Does XQuery fit all?
13:43, 19 Dec 2001 UTC | Eric van der Vlist

Jonathan Robie at XML 2001

While XQuery is usually considered an inappropriate tool for querying RDF collections or Topic Maps, Jonathan Robie demonstrated at XML 2001 that using XQuery functions over their normalized forms can be practical and not especially complex.

In his presentation, challengingly entitled "The Syntactic Web", Robie tries to reconcile the abstraction of the semantic world with its concrete syntactic representation:

This title was not chosen as a criticism of the semantic web, but to emphasize that there should be a straightforward syntactic representation of logical models so that general purpose tools can leverage the content of the semantic web. Syntax and semantics are not separate enterprises - they go hand in hand. Every syntax should have a clear underlying semantics, and every semantics should have a syntactic form that clearly expresses its underlying model. This should include schema-level information as well as instance-level information; for instance, our RDF internal format represents the entire RDF schema with assertions, making it possible for schema-level constructs to be evaluated in XQuery.

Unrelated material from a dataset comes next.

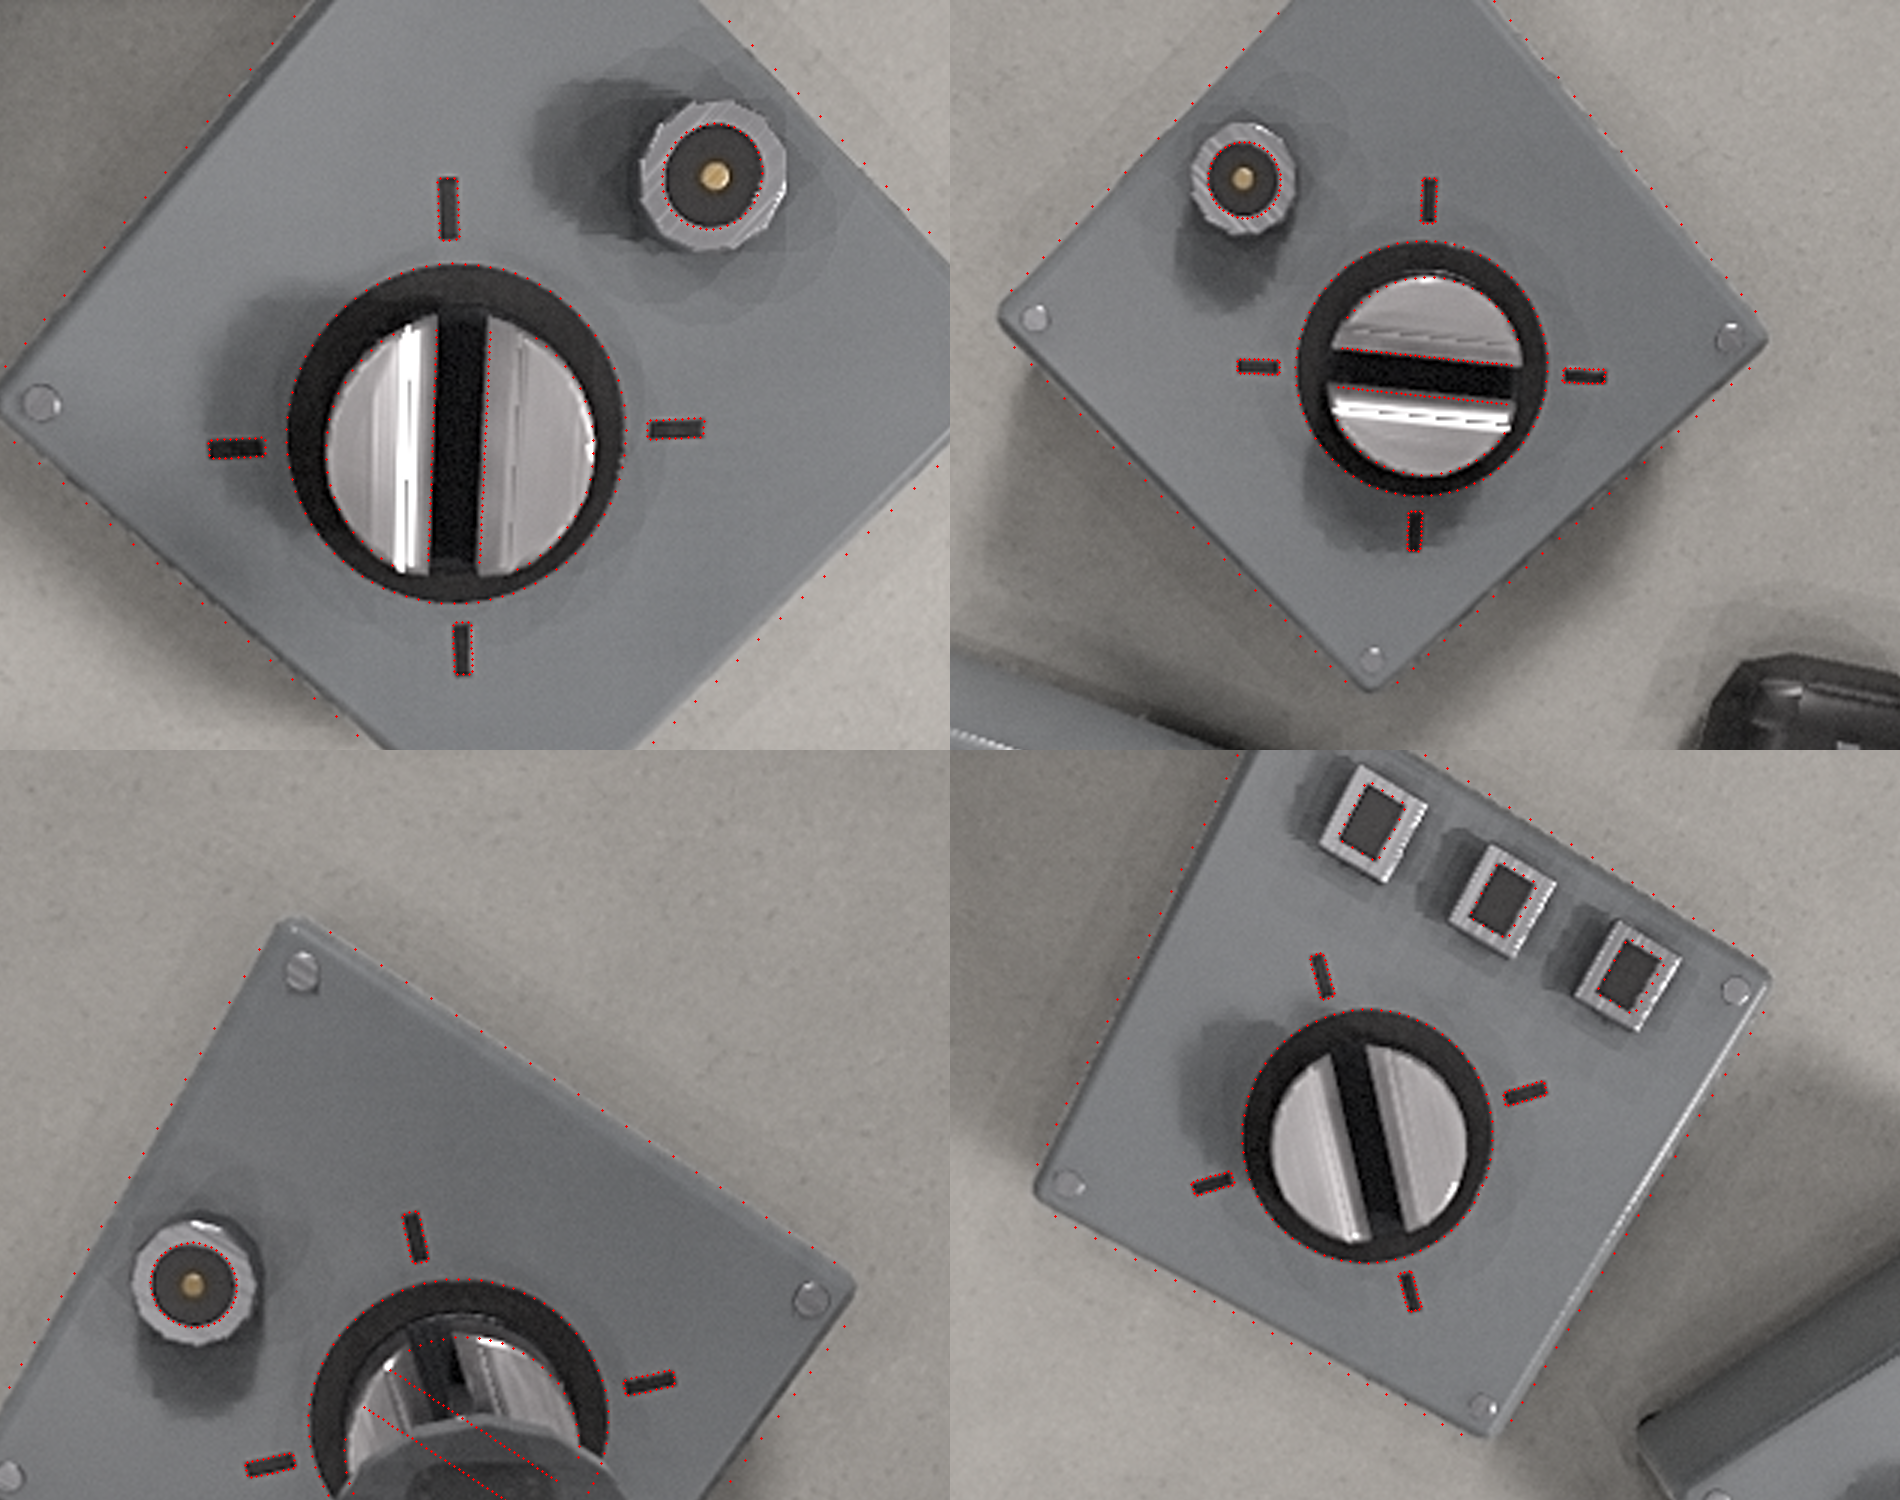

Having defined normalized XML representations for both RDF and Topic Maps, Robie created some simple XQuery functions to manipulate high level concepts of each language and to perform the "joins". He showed that when using these functions over the normalized representations XQuery queries were practical, readable and had roughly the same level of complexity as those written with specialized languages.

Acknowledging the help of a number of RDF and Topic Map experts, Robie noted: "they do not all agree with the conclusions I have drawn".